War with Russia - Alliance of England, France and Turkey
On the 12th of March, 1854, a treaty of alliance between England, France, and the Porte, was signed by the representatives of those powers.
The treaty consists of five articles. By the first, France and England engage to support Turkey in her present struggle with Russia, by force of arms, until the conclusion of a peace which shall secure the independence of the Ottoman empire, and the integrity of the rights of the Sultan. The two protecting Powers undertake not to derive from the actual crisis, or from the negotiations which may terminate it, any exclusive advantage. By the second article the Porte, on its side, pledges itself not to make peace under any circumstances without having previously obtained the consent and solicited the participation of the two Powers, and also to employ all its resources to carry on the war with vigor. In the third article the two Powers promise to evacuate, immediately after the conclusion of the war, and on the demand of the Porte, all the points of the empire which their troops shall have occupied during the war. By the fourth article the treaty remains open for the signature of the other Powers of Europe who may wish to become parties to it; and the fifth article guarantees to all the subjects of the Porte, without distinction of religion, equality in the eye of the law, and admissibility into all employments. To this treaty are attached, as integral parts of it, several protocols. One relates to the institution of mixed tribunals throughout the whole empire; a second is relative to an advance of 20,000,000 fr. jointly by France and England; and a third relates to the collection of the taxes and the suppression of the haratch or poll-tax, which, having been considered for a long time past by the Turkish Government as only the purchase of exemption from military service, leads, by its abolition, to the entrance of Christians into the army.
The Russians continued to prosecute the war eagerly on the banks of the Danube, but any temporary success was more than counterbalanced by subsequent and more brilliant Turkish victories.
In consequence of the atrocious conduct of the military authorities of Odessa, in firing upon an English flag of truce, a division of English and French steam frigates appeared before Odessa. On their arrival the greatest terror pervaded the city. The wealthy hired all the post-horses to remove to the interior, and the inhabitants sought refuge in the neighboring country; but the English and French steamers having withdrawn, after taking a survey of the roads, the alarm subsided, the population returned, and the shops were reopened. On the 21st of April, however, the appearance of thirty-three sail on the horizon created still greater terror, for it was evident that they were coming to avenge the insult above alluded to, and which, even at Odessa, was the subject of universal reprobation. The next day nothing could exceed the consternation, everybody being in constant apprehension of a catastrophe. The fears redoubled when after a bombardment of eight hours, the gunpowder magazine blew up, and the military stores were seen on fire. The sight of wounded soldiers brought in from the batteries, and the brutality of the governor and his forces towards the inhabitants, were not calculated to allay their terror. This affair produced great discouragement among the troops, and an excellent effect on the population, who perceived that the Russian army was unable to protect them; and that, if the city were not reduced to ashes, it was solely owing to the generosity of the allied Powers.

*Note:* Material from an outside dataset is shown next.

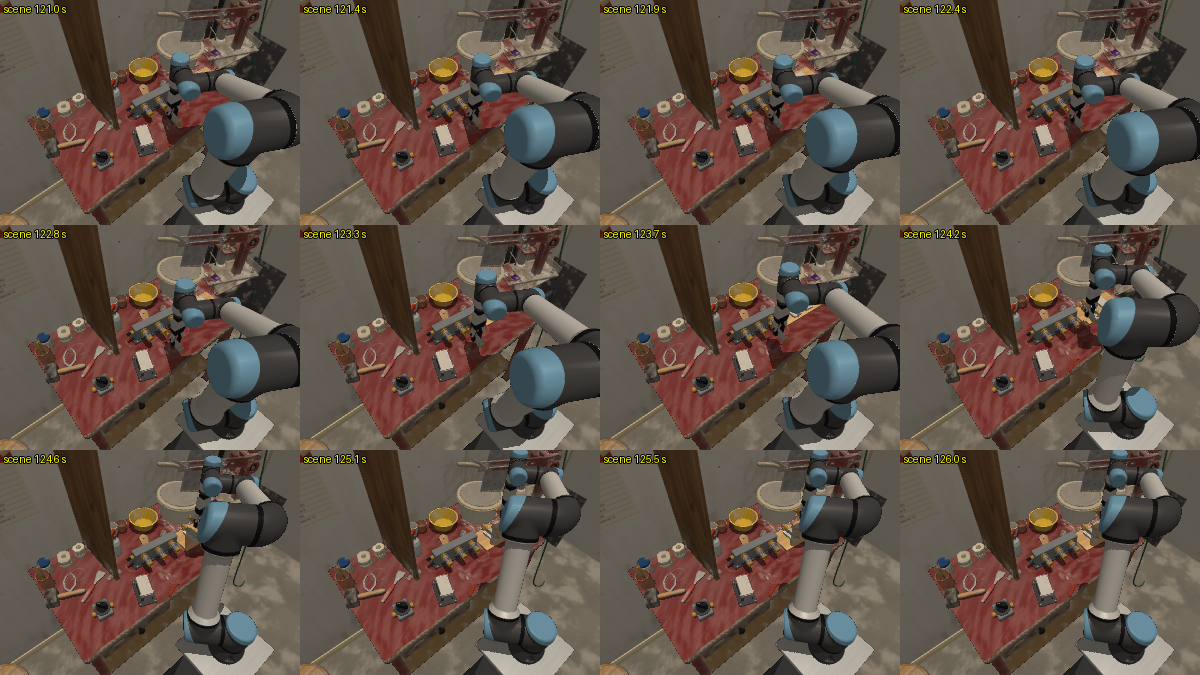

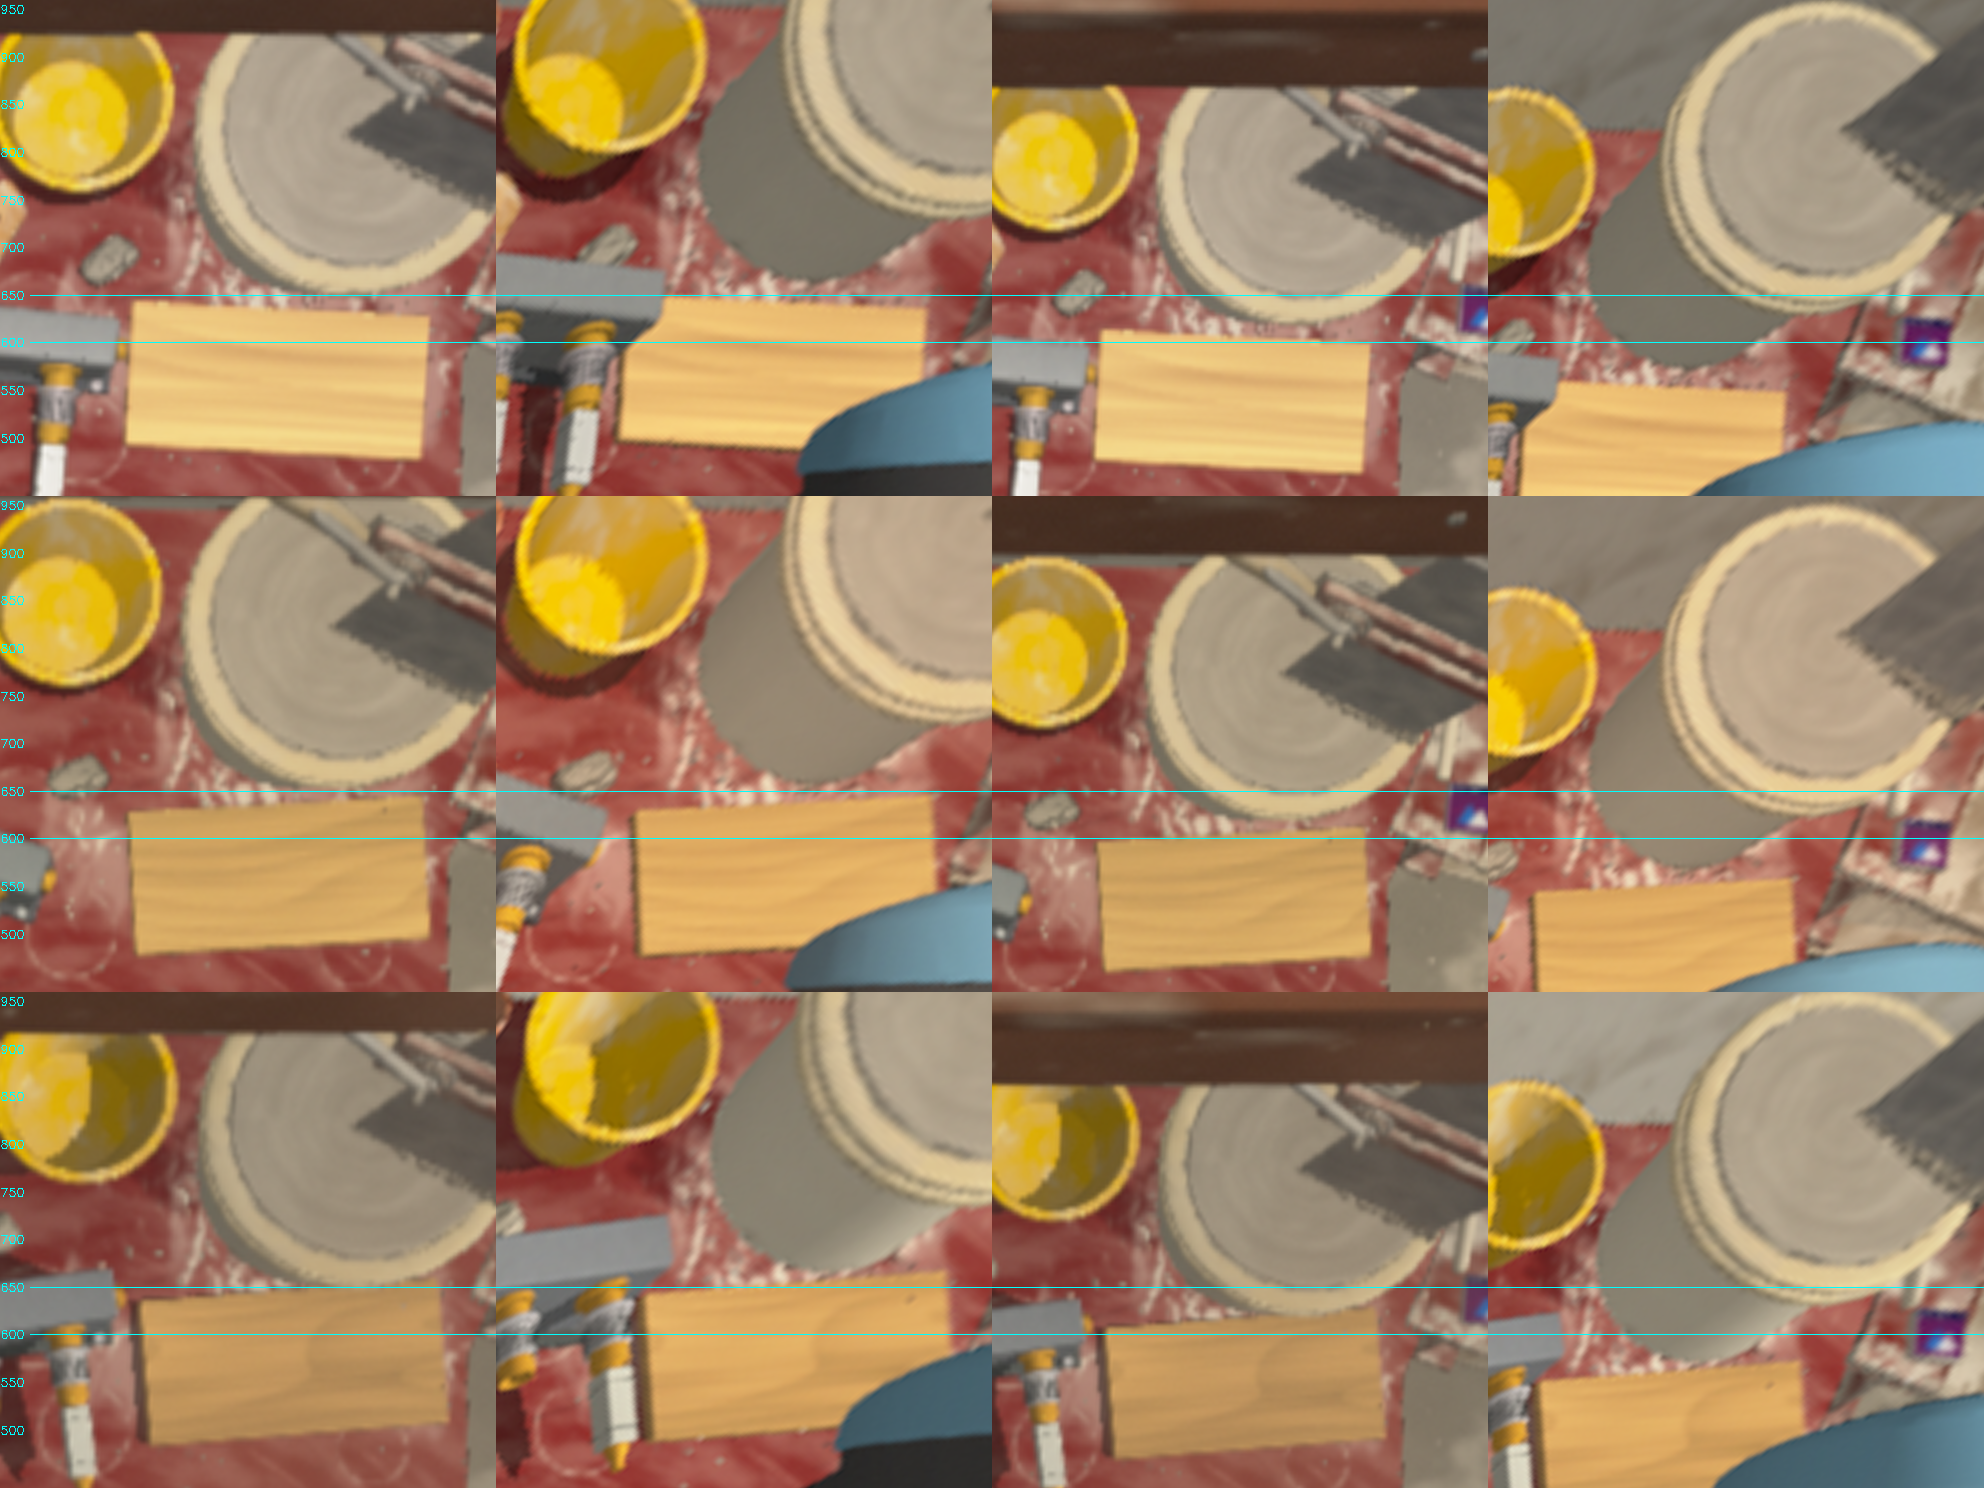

On the 14th June, the, Duke of Cambridge with his staff, the brigade of Guards, and the Highland brigade (42d, 79th, and 93d regiments), arrived at Varna, where a numerous Anglo-French army was already encamped. It is probable that the unexpected and retrograde movement of the Russians upon the Pruth - intelligence of which reached the allied generals about this time - occasioned a deviation from the plan of operations originally contemplated, as it obviated the necessity of any active cooperation with Omer Pacha's army on the Danube. An expedition upon a gigantic scale was, however, planned, its destination being the Crimea and Sebastopol.
The result of the Baltic operations may be given in few words. The fleet of the Czar, outnumbered by that of the allied powers, was detained in captivity at Helsingfors and Kronstadt, declining alike every offer of battle, and unable to stay the devastation that was effected along the Finnish shore of the Bothnian Gulf. Scarcely a Russian merchant vessel escaped the vigilance of the cruisers; and the whole line of her coasts, up to the shoals of Kettle Island, were shown to be at the mercy of the allies. In a national point of view, there was not much to boast of in the achievements of so stupendous a fleet. But there were individual acts of valor as bright as any that adorn the pages of naval history.
Until the last twelvemonth opened a new page in history, it could not have been anticipated that the battle-field of Europe would be a little arid peninsula in the remotest corner of the Black Sea, and that the armies of Britain, France, Turkey, and Russia would be concentrated in direct strife around a fortress, whose very name was hardly known in this country before the present war broke out.